It is often said that Watchmen is the most influential comic ever to be released. That comics wouldn’t be where they are without it, for good and for ill. But how did we get here, exactly? More to the point, just what influence did Watchmen provide to the larger world of comics? What, ultimately, is the legacy of Watchmen? Who watched the Watchmen?
Let’s get this out of the way; Yes, Rorschach is the coolest character in Watchmen. Now, I know a lot of people don’t like to hear that. Twitter leftist types mainly. “Oh, now can you say Rorschach is cool? He’s violent! He’s a bigot! He doesn’t support restorative justice and police abolition!” And to that I say…so what? None of that changes the fact that he’s the coolest dude in the book. Sure, Rorschach is a bigoted rape apologist who reads the 1980s equivalent of Brietbart, but Alan Moore still gave him all the coolest parts of the story. No one else erupts from a fridge. No one else kills a man by breaking a toilet. No one else says, “I’m not locked up in here with you. You’re locked up in here with me,” which is possibly the coolest line ever written in comics. Being a good person has never been a requirement for being cool. The key to Rorschach’s coolness in Watchmen are two factors: his brilliantly crafted dialogue and the creativity of his violence.

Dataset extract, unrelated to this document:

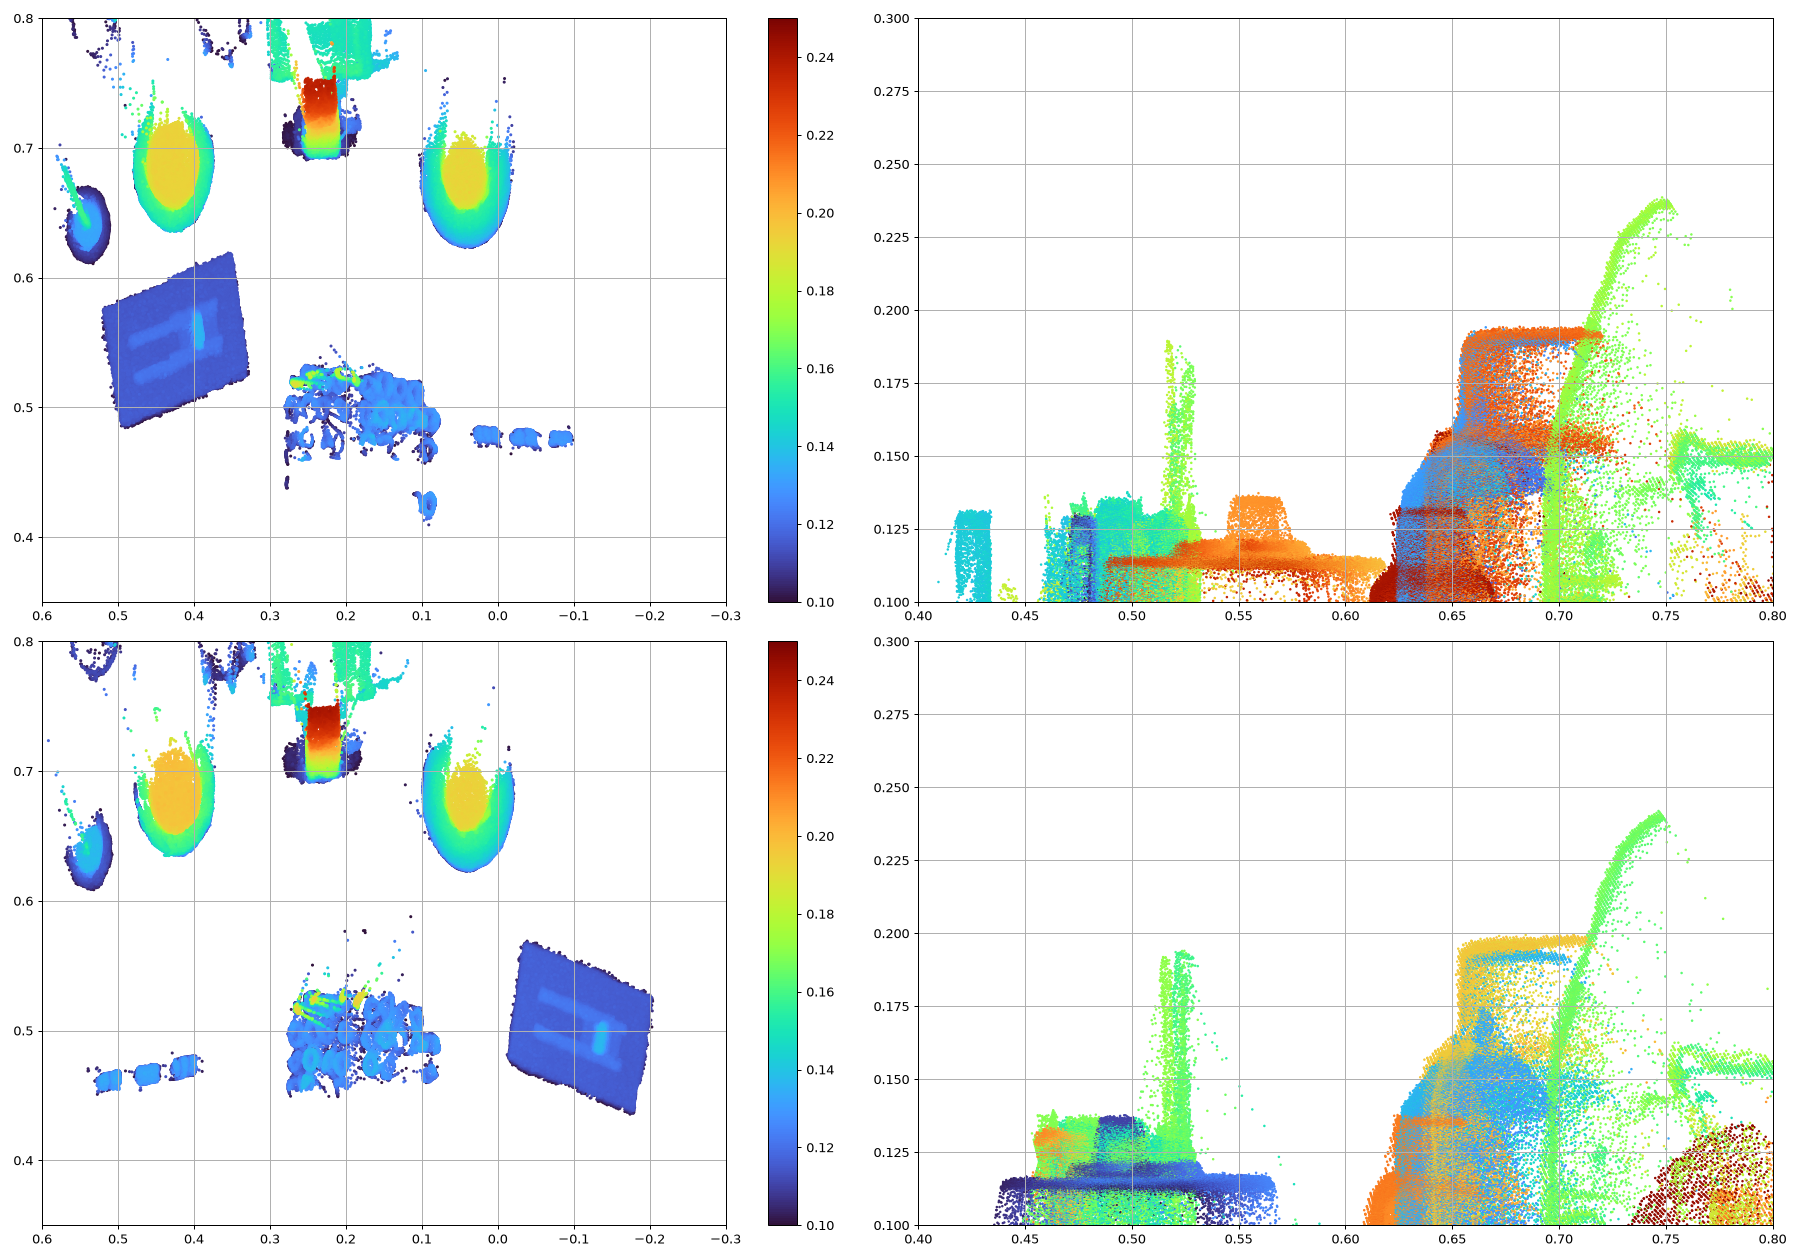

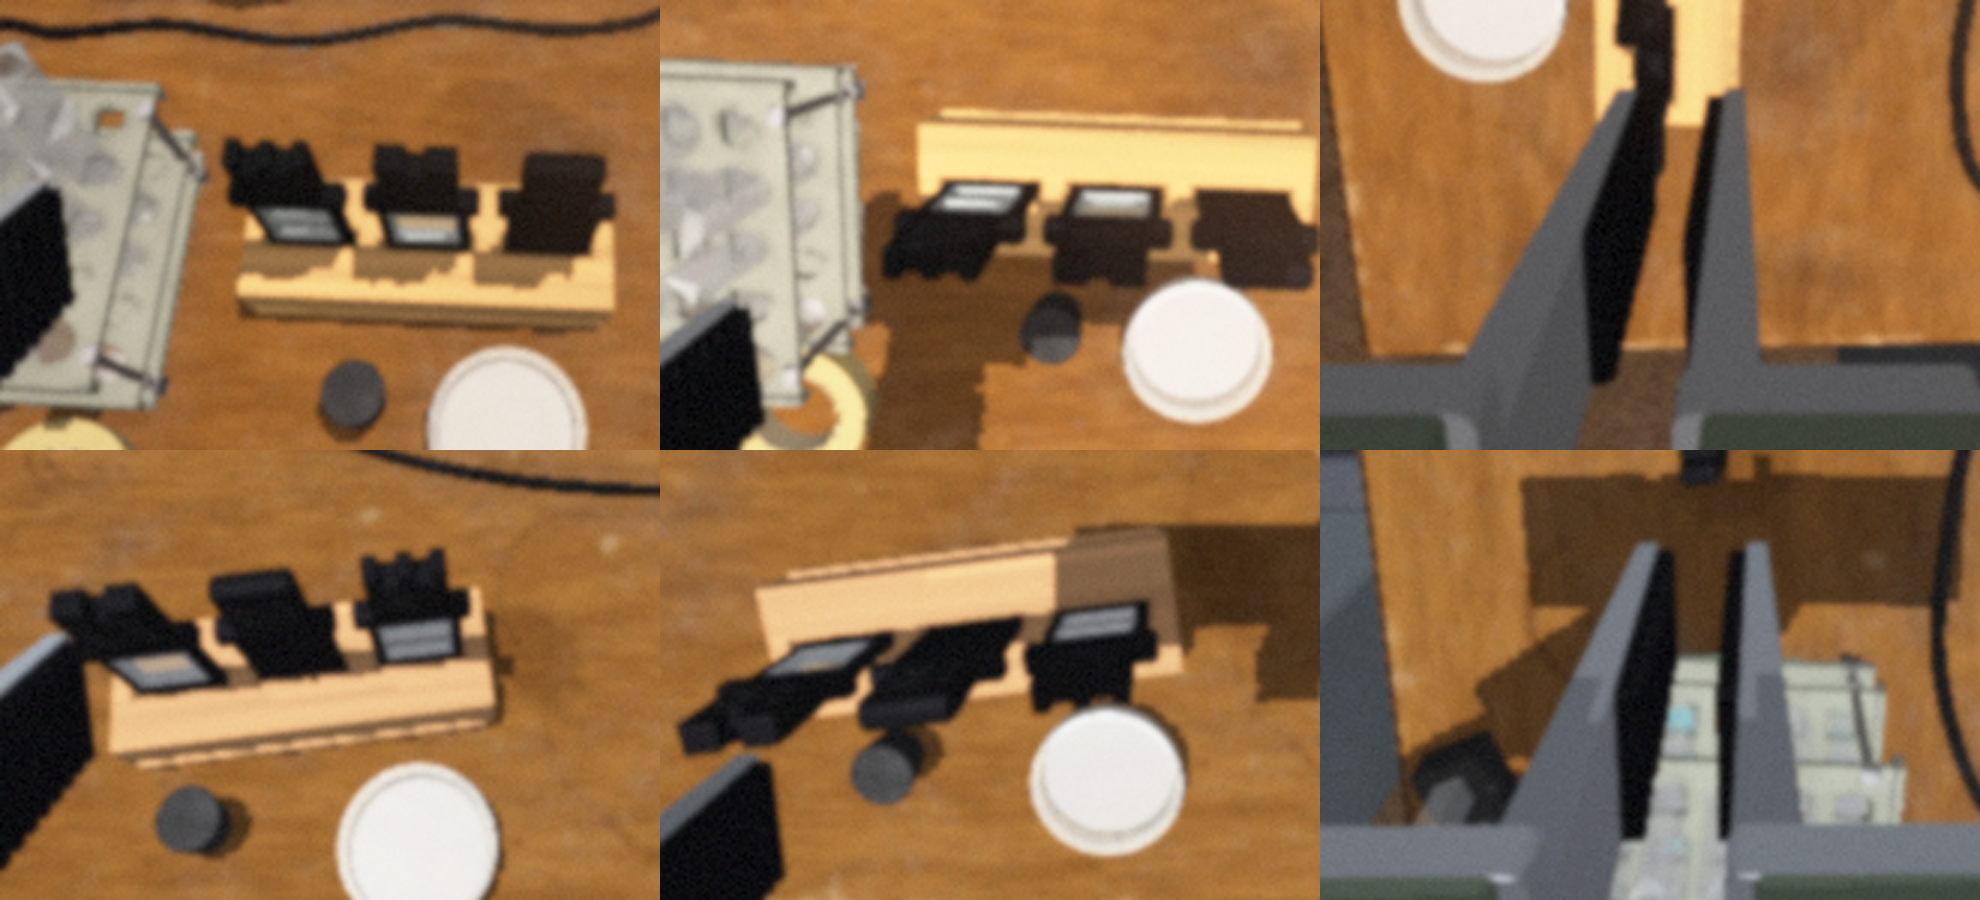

Watchmen gives Rorschach a plethora of cool lines. The screaming “I’m not locked up in here with you.” The calm, couldn’t-care-less-about-your-threats delivery of “Tall order” and “Fat chance.” The sheer power of “I’ll look down and whisper No.” I may not personally care for the work of Alan Moore, but I will freely admit that the man is a dab hand at dialogue. Before Watchmen: Rorschach, conversely, doesn’t give Rorschach a single good line. His first line of spoken dialogue in this comic is “Bitch to be you right now.” This, to put it mildly, fucking sucks ass. This line is so bad I just had to google it to make sure it wasn’t a reference to a crime movie I haven’t seen. Alan Moore gave Rorschach a very deliberate way of speaking. He has an incredibly brisk manner of speaking that implies a calculated utilitarianism in what he chooses to say (comically at odds with the overwrought manner in which he journals). I would posit that Rorschach has one of the most defined character voices in all of comics, and Azzarello has ignored it on the first line to have Rorschach talk like a second rate Yoda.